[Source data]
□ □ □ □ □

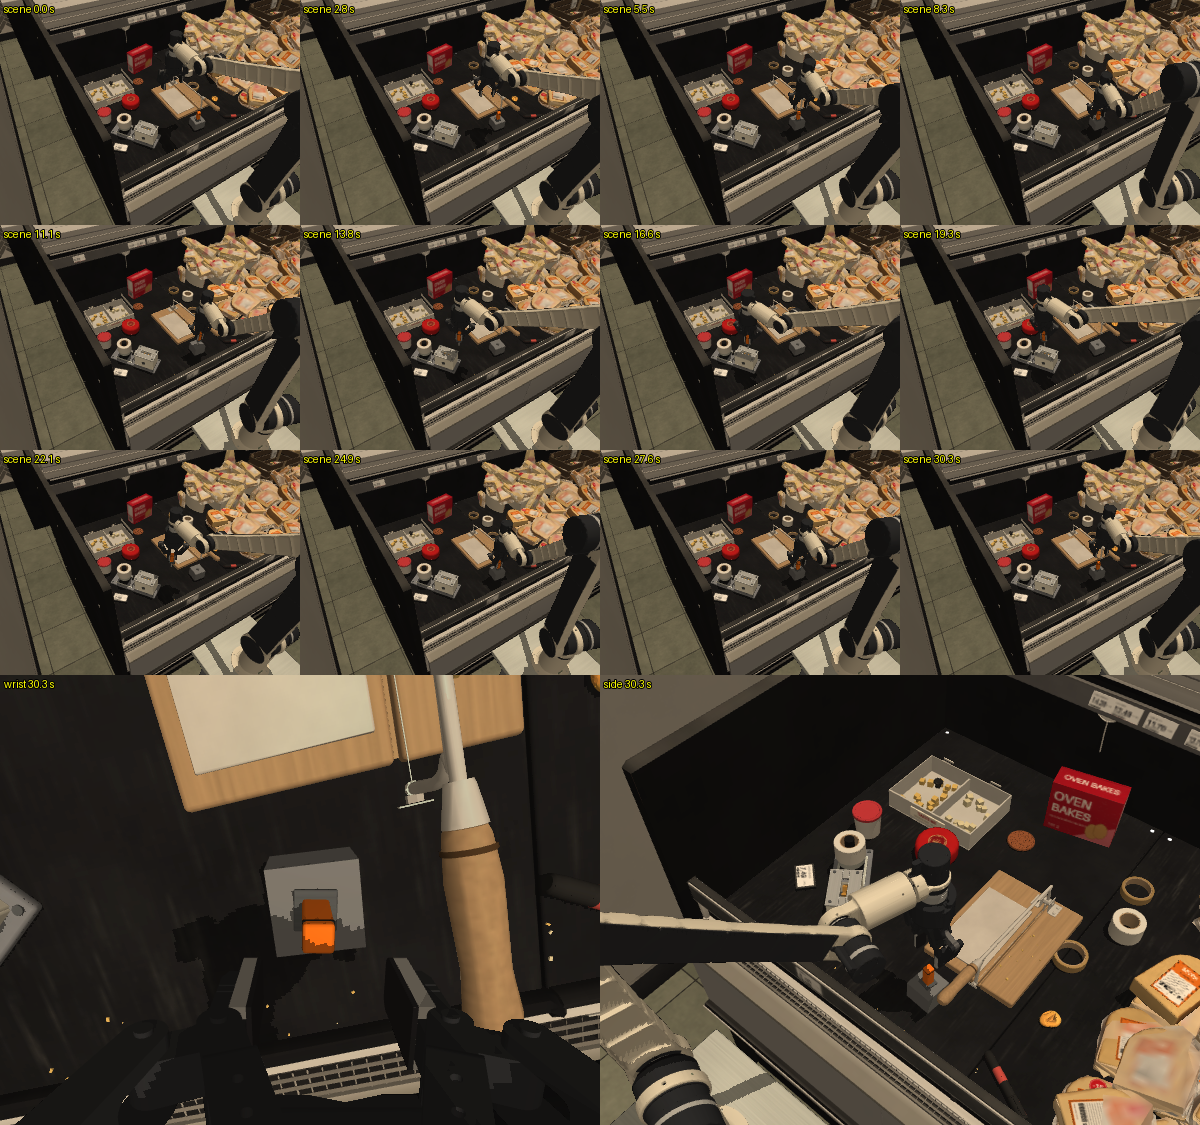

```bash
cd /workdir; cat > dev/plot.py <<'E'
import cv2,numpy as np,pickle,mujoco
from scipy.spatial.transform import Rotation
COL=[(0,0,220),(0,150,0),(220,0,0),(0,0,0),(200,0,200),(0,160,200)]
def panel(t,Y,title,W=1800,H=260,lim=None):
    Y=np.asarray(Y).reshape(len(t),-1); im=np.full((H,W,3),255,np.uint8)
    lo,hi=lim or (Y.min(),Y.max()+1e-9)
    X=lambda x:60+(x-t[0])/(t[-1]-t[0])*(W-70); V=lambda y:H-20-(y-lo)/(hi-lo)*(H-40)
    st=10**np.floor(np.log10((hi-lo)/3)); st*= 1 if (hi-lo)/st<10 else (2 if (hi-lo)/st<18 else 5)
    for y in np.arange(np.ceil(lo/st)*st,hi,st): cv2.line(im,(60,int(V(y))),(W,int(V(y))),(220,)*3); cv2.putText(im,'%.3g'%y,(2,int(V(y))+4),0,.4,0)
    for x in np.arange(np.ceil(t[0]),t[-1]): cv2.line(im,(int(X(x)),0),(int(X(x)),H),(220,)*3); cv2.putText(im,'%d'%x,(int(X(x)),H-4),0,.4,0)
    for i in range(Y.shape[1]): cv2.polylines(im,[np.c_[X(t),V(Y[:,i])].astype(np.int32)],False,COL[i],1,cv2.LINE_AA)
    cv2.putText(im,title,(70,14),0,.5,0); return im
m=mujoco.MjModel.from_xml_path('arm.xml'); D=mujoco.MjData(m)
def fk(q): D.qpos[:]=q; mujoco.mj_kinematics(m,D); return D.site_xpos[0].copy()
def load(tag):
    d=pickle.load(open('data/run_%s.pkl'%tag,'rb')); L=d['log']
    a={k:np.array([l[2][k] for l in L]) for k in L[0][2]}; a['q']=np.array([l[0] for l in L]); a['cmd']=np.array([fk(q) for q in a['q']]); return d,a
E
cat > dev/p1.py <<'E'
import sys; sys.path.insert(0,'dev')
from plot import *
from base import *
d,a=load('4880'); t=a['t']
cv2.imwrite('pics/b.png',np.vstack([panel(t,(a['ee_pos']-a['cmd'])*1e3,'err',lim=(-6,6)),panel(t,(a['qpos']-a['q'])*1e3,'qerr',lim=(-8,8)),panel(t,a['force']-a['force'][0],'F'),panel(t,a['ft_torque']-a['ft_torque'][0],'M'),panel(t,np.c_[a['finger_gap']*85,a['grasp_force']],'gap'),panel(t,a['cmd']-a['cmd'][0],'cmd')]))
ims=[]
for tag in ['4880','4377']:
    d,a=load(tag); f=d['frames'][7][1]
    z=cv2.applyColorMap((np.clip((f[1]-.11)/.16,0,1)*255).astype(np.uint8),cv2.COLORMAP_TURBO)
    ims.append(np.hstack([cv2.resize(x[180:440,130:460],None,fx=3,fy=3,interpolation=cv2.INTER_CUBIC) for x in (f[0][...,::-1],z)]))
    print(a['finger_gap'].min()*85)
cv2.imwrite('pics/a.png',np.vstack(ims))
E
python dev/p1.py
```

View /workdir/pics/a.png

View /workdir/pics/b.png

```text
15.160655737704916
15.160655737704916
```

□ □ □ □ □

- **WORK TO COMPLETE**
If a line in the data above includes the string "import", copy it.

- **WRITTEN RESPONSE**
import cv2,numpy as np,pickle,mujoco
from scipy.spatial.transform import Rotation
import sys; sys.path.insert(0,'dev')
from plot import *
from base import *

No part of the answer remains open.